Mr. Dresselhuys said ICE first contacted Palermo’s in February 2011, expressing concerns that some employees were unauthorized. Palermo’s officials said the agency followed up with a letter on May 10 of this year urging them to tell around 90 immigrant workers to reverify their work status or face termination.

Palermo’s officials says Voces manipulated the situation to make the company look as if it were retaliating against the union drive. They said Voces rushed to get workers to sign the pro-union petition in late May when the group saw that an immigration crackdown was imminent.

Voces “has manufactured the controversy where none existed in a shameful attempt to manipulate our employees into hurting the company,” the company said in a statement.

But Voces said the workers — with complaints about low pay, callous managers and injuries on the job — decided back in November that they wanted to unionize. For months, the group said, it held talks with the steelworkers and A.F.L.-C.I.O. about how to proceed.

Voces has now asked the N.L.R.B. for an unusual remedy: to order Palermo’s to reinstate the fired immigrants, at least until ICE decides to “un-suspend” its enforcement action.
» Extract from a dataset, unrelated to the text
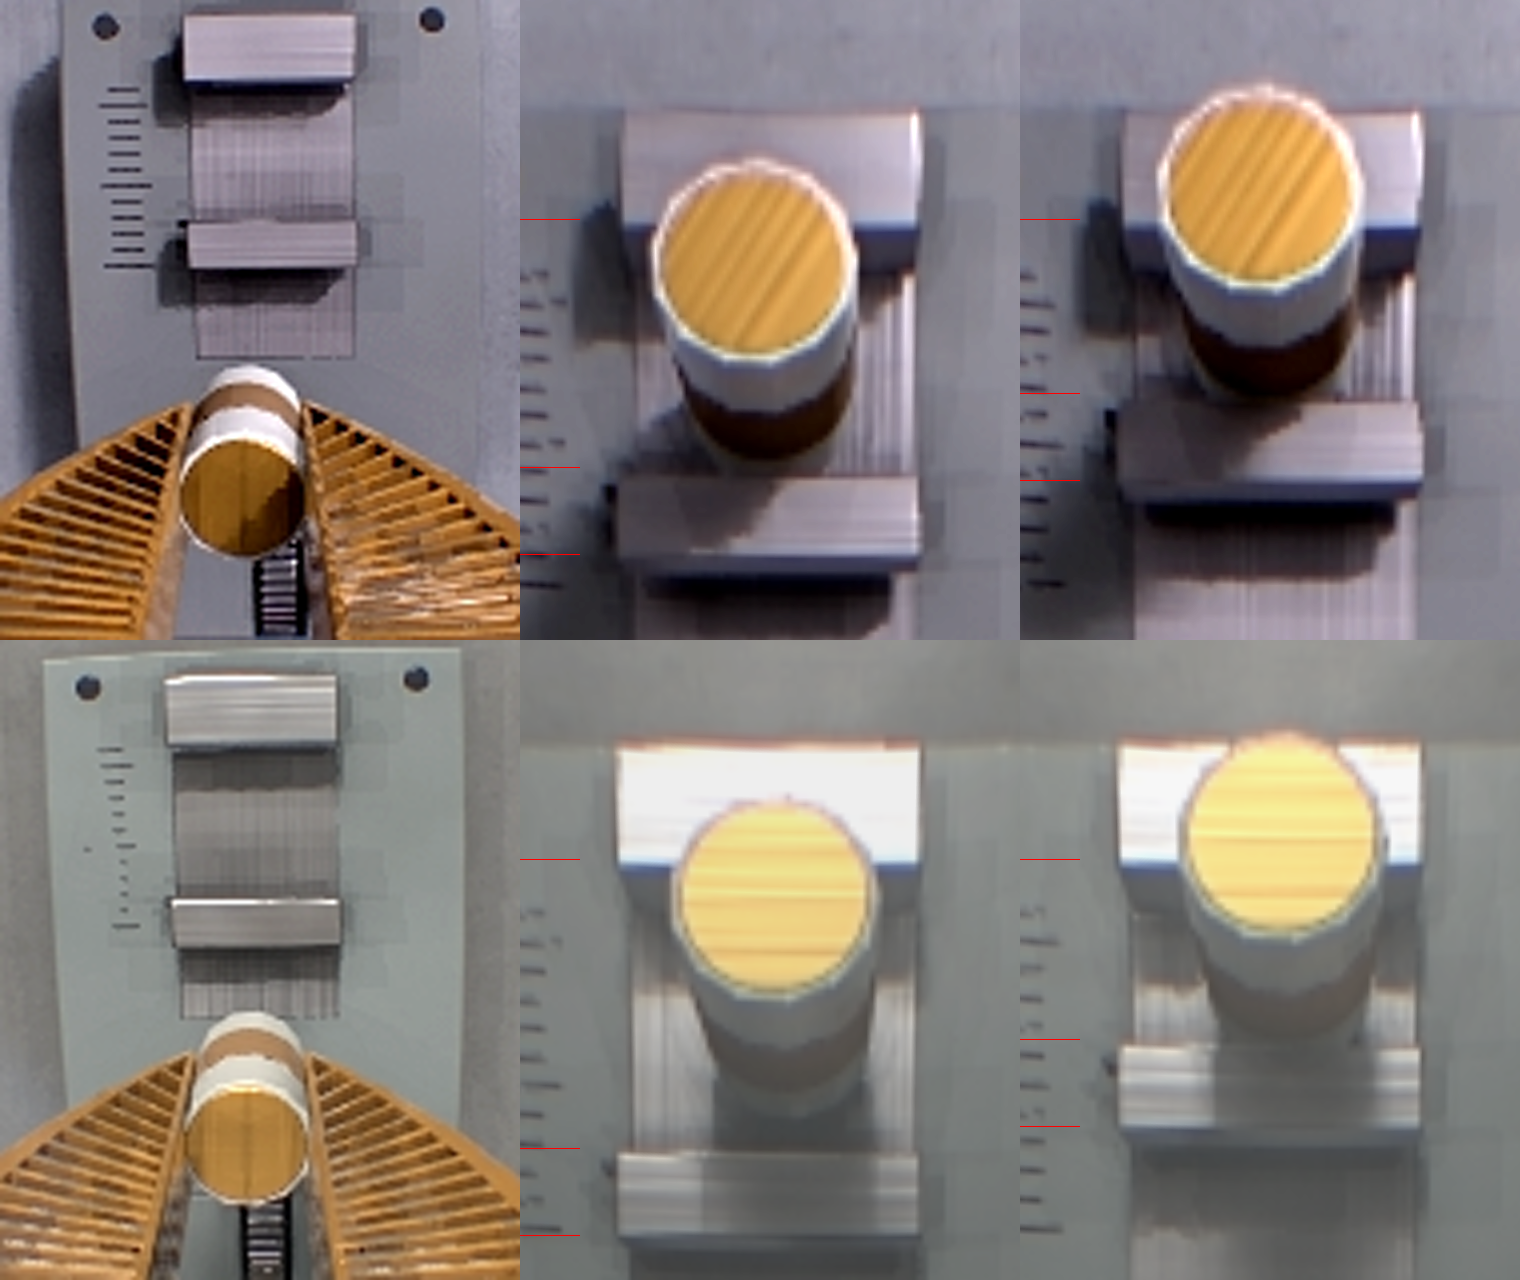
Voces said the fired workers’ immigration status had not been definitively determined because of the ICE suspension.

The group hopes a union election can be held soon afterward, before ICE resumes enforcement, with the union’s chances of winning greatly enhanced because many union-friendly employees will be back at work.

Palermo’s is trying to move on. It has hired dozens of replacement workers, 28 of them refugees from Myanmar, to keep the factory running during the strike.

The company says it would be awkward and illegal to rehire the fired immigrants. The Supreme Court has ruled that the N.L.R.B. cannot order reinstatement or back pay for illegal immigrants who were improperly fired for seeking to unionize.

Palermo’s maintains that it is an unusually good employer, providing health, dental and vision coverage, disability insurance, free meals and a 3 percent contribution to 401(k)’s.

But Esperanza Garza, a production line worker on strike, said she earned just $9.30 an hour after 10 years. She said the health insurance was hard to afford, many workers got hurt and managers often belittled workers.

“We want something better,” she said.